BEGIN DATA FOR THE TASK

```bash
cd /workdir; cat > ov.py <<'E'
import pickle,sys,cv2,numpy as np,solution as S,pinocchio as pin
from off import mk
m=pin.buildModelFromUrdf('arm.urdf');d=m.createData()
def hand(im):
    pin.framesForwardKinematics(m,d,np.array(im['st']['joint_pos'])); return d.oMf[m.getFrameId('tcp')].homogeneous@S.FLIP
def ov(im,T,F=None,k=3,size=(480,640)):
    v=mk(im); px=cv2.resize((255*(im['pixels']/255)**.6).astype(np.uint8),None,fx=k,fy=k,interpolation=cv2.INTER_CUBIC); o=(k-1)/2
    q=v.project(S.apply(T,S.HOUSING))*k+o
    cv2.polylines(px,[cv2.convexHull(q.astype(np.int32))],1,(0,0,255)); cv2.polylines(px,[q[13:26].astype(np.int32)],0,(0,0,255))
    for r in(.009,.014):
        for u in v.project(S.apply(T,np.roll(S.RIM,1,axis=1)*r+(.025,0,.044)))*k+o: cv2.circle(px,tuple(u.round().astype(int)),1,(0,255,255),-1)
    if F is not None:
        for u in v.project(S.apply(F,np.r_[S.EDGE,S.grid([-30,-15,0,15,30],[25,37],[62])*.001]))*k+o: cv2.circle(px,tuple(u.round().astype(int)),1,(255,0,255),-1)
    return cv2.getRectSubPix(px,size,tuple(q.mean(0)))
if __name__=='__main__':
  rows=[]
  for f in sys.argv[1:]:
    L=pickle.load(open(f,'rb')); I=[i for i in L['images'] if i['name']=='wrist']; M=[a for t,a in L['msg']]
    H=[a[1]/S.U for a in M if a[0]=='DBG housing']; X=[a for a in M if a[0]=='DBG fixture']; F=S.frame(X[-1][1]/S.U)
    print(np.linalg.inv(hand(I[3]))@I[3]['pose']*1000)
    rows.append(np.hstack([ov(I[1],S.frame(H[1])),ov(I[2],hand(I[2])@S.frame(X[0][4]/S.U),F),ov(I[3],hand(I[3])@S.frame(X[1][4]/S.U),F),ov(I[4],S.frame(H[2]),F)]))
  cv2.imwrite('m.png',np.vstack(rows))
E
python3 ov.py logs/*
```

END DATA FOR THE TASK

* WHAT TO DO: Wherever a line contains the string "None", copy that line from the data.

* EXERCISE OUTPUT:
def ov(im,T,F=None,k=3,size=(480,640)):
    v=mk(im); px=cv2.resize((255*(im['pixels']/255)**.6).astype(np.uint8),None,fx=k,fy=k,interpolation=cv2.INTER_CUBIC); o=(k-1)/2
    if F is not None:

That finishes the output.